O historiador Marcos Napolitano, professor da USP, pesquisador da Fapesp e especialista em história da república brasileira, com foco no período militar, fez uma análise contundente sobre a tentativa de golpe de Estado em 2022. Para ele, “Os fatos foram muito graves e não ficaram apenas no plano dos discursos e do tensionamento político contra a democracia, mas apostaram e trabalharam pelo caos social e pela volta da ditadura”.
Napolitano destaca o papel do Supremo Tribunal Federal (STF) e da Polícia Federal (PF) na investigação, afirmando que “o que já é um avanço”. O historiador ressalta a necessidade de aguardar a decisão da Procuradoria Geral da República (PGR) sobre a abertura de inquérito para apurar as responsabilidades dos envolvidos.
Segundo Napolitano, a tentativa de golpe fracassou por dois motivos principais. O primeiro foi o maior consenso em torno dos valores liberal-democráticos dentro das instituições políticas e jurídicas, em comparação com o passado. O segundo, e mais importante, foi a falta de apoio institucional e de organização. Ele destaca a ausência de apoio de setores liberais e da classe média, em contraste com o ocorrido em 2016, quando a presidenta Dilma Rousseff foi afastada. “Os golpistas de 2022 tinham até um razoável apoio na sociedade, mas sem apoio institucional nas Forças Armadas, nos grupos políticos organizados (partidos, associações civis), na imprensa e no parlamento, golpes dificilmente prosperam. Mas isso não diminui a gravidade do crime cometido contra a democracia por lideranças civis e militares entre 2022 e início de 2023”, explicou.

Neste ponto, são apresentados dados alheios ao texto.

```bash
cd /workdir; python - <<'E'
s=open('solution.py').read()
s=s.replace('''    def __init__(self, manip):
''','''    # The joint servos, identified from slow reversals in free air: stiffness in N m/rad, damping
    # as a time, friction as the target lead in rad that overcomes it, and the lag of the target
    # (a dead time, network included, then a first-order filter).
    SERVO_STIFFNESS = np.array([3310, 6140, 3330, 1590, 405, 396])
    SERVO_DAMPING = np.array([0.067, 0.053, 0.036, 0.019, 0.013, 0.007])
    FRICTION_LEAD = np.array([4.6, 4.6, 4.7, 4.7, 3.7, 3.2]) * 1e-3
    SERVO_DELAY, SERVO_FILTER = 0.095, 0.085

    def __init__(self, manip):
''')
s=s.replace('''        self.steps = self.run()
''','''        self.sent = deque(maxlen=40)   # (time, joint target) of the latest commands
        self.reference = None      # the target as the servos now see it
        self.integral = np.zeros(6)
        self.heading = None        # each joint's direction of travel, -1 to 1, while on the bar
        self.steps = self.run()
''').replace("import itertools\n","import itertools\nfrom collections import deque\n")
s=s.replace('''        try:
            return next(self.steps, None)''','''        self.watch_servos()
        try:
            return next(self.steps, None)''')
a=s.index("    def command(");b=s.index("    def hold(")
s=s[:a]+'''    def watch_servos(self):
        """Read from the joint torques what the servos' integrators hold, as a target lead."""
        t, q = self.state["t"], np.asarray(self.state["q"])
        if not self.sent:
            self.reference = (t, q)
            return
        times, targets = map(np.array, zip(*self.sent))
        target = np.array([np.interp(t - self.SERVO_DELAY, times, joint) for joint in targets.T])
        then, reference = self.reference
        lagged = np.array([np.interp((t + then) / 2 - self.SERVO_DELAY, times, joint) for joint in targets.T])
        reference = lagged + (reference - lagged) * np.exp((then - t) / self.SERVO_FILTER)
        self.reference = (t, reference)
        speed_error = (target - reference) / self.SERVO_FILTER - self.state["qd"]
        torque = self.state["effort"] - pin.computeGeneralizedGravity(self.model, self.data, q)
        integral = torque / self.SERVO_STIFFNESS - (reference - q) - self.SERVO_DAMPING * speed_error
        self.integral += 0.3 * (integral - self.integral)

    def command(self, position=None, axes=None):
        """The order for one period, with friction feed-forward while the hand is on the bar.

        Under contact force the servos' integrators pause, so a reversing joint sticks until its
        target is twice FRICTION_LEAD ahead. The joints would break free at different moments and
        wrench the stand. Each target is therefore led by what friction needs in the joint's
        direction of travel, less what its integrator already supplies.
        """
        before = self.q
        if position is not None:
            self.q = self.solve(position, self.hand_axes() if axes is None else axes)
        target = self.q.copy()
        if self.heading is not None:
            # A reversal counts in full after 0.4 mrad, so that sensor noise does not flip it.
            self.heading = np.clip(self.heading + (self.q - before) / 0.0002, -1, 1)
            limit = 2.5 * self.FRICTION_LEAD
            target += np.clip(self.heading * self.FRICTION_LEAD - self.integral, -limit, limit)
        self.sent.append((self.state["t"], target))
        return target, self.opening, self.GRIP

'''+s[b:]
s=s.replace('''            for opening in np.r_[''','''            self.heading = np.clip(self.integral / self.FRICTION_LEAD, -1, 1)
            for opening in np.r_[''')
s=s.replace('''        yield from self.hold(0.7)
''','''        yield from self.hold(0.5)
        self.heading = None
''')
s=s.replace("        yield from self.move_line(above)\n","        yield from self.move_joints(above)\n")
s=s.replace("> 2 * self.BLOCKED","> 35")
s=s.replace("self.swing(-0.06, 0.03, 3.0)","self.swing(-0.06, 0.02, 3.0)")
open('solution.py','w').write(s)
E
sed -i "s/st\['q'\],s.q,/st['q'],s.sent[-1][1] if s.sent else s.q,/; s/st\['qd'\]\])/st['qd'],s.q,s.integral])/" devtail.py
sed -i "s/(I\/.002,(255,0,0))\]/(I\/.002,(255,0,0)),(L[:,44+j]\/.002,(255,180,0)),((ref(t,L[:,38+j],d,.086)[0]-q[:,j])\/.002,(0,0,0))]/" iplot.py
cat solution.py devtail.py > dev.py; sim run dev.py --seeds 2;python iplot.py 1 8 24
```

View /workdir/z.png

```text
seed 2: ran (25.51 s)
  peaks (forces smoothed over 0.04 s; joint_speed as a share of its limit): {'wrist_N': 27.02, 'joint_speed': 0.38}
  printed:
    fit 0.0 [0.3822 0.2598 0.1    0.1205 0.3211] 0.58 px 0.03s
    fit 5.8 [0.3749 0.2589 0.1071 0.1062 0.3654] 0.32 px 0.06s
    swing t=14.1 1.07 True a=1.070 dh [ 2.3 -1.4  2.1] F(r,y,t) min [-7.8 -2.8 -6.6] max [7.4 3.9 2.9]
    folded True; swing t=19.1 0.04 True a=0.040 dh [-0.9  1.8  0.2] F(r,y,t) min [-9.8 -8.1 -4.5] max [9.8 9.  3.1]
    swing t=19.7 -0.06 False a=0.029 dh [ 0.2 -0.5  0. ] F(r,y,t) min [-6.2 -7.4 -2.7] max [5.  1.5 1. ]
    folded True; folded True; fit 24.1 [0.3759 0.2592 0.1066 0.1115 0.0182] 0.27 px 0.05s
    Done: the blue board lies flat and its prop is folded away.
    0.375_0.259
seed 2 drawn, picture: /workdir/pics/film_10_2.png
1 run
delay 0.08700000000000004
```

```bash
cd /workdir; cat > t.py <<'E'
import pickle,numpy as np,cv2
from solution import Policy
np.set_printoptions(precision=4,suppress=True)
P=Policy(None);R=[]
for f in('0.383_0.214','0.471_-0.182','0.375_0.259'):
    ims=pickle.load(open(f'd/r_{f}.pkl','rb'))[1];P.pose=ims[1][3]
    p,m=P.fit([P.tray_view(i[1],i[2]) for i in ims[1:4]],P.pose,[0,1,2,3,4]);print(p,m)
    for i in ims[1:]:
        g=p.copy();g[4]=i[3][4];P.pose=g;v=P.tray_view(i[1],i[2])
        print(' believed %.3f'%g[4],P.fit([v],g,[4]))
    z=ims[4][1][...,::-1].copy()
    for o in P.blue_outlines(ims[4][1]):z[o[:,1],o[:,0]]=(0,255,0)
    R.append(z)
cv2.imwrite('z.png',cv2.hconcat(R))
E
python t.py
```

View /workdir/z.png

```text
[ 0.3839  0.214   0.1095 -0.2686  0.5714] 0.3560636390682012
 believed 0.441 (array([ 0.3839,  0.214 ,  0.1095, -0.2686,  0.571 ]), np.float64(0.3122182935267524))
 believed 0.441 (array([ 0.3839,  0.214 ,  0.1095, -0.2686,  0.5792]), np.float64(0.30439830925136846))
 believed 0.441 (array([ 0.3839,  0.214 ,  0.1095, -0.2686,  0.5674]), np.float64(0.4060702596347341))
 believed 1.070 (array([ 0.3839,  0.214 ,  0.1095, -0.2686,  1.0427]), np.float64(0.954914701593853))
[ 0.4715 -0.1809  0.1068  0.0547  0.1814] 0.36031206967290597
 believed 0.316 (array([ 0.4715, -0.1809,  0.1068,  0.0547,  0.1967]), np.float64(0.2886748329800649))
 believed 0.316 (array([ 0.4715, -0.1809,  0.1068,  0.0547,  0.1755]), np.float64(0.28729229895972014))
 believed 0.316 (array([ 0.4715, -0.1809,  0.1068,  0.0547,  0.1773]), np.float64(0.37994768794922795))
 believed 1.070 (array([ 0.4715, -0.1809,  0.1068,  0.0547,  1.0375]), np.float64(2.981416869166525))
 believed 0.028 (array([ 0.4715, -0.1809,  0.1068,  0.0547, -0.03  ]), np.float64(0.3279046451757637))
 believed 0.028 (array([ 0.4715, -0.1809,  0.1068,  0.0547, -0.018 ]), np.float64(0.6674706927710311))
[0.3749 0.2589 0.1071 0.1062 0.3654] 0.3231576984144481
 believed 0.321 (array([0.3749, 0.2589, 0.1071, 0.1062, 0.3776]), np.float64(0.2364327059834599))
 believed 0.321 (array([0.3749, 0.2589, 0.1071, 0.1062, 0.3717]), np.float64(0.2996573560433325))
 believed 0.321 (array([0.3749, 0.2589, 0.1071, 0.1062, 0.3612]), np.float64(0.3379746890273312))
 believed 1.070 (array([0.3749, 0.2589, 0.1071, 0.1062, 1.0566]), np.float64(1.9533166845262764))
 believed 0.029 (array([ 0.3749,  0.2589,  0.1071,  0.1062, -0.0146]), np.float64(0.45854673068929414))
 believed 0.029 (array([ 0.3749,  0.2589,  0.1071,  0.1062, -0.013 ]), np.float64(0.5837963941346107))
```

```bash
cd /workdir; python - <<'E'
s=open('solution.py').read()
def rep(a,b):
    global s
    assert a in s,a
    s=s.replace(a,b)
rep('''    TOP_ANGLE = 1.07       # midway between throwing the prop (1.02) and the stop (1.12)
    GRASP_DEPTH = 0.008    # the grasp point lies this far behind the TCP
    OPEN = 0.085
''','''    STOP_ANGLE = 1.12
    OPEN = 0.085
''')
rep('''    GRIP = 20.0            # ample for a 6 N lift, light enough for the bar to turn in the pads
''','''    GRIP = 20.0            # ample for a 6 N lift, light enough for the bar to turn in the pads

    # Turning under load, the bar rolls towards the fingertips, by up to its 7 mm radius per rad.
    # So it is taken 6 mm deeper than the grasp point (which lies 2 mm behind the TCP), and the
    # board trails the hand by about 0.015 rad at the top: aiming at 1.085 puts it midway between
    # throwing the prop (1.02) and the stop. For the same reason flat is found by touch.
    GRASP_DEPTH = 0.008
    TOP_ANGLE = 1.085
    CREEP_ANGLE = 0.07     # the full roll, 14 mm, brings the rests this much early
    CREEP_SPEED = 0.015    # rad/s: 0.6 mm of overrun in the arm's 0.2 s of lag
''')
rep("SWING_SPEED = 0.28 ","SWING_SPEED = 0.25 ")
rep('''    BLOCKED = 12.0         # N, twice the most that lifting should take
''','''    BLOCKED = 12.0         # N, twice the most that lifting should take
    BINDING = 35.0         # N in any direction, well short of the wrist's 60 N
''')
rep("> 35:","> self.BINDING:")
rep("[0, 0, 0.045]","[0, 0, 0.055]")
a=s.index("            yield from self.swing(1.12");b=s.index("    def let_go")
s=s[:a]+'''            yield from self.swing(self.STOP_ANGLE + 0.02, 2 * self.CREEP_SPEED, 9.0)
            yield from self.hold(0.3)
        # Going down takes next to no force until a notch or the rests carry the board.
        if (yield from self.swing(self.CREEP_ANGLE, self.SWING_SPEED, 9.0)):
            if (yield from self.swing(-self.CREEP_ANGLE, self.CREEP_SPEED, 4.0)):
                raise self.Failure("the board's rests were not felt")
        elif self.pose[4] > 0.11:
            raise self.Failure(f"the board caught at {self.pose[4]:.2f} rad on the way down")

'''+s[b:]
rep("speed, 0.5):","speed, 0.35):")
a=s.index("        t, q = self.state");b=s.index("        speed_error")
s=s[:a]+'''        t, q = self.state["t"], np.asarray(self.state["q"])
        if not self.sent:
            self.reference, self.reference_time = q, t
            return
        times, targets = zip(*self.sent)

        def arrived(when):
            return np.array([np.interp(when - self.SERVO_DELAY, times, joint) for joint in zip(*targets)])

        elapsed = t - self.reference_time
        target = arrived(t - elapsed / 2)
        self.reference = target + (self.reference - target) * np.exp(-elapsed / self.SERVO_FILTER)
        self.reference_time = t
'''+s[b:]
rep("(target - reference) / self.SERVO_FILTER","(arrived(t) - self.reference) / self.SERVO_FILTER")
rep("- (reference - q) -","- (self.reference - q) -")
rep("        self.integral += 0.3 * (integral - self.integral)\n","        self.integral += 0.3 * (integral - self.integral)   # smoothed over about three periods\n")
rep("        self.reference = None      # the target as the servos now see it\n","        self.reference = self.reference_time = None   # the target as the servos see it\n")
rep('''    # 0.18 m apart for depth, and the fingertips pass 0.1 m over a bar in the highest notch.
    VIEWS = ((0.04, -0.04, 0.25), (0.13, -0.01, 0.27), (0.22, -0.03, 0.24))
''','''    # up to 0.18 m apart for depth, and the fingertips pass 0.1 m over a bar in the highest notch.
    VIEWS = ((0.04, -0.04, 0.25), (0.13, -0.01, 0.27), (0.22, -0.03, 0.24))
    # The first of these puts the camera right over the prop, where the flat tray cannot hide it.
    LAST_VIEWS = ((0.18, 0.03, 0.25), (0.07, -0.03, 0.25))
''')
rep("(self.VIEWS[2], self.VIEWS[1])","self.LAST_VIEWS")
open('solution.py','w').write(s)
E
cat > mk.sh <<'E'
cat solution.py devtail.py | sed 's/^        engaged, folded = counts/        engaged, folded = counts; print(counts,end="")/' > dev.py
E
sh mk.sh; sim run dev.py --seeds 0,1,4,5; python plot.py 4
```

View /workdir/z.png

O pesquisador traça um paralelo entre a tentativa de golpe de 2022 e a crise política de 2015 e 2016, e o período do Lava Jato, afirmando que a tentativa de golpe é “um filho, ainda que indesejado, da crise política de 2015 e 2016 e do lavajatismo”. Ele analisa que as lideranças e simpatizantes da extrema direita se sentiram encorajados pelo golpe parlamentar de 2016, “que foi basicamente um golpe parlamentar com apoio social e jurídico”, mas que “ficaram com a sensação de que aquele trabalho não foi bem feito, posto que Lula ainda podia voltar ao poder pela vida eleitoral”.
Napolitano lembra que houve diversos golpes de Estado entre 1950 e 1964, alguns deles “muito estapafúrdios e tresloucados”, e que “De tanto errar os golpistas aprenderam e se organizaram melhor para 1964”. Por isso, ele alerta para a necessidade de “ficar alerta, punir tentativas de golpes e não ficar no discurso otimista de que ‘nossas instituições são fortes’ ou ‘a sociedade não aceita mais golpes de Estado’”.
Para fortalecer a democracia brasileira e prevenir novas tentativas de golpe, Napolitano propõe algumas medidas: um reforço na crença na democracia e nas formas negociadas de resolução de conflitos; a necessidade de que as elites políticas, independentemente da ideologia, isolem aventureiros e golpistas; e, finalmente, a punição exemplar dos golpistas, civis e militares, dentro dos marcos da lei. Ele reconhece a dificuldade da tarefa, considerando a desigualdade social, a violência e a cultura política autoritária do país.
Em suas considerações finais, Napolitano enfatiza a importância de que “as elites políticas de todas as ideologias saibam isolar aventureiros e golpistas que surgem de quando em quando dentro do próprio sistema político e que tenham seriedade para administrar o país de maneira minimamente decente e republicana”. E conclui: “E, por fim, punir os golpistas civis e militares de maneira exemplar e dentro dos marcos da lei”.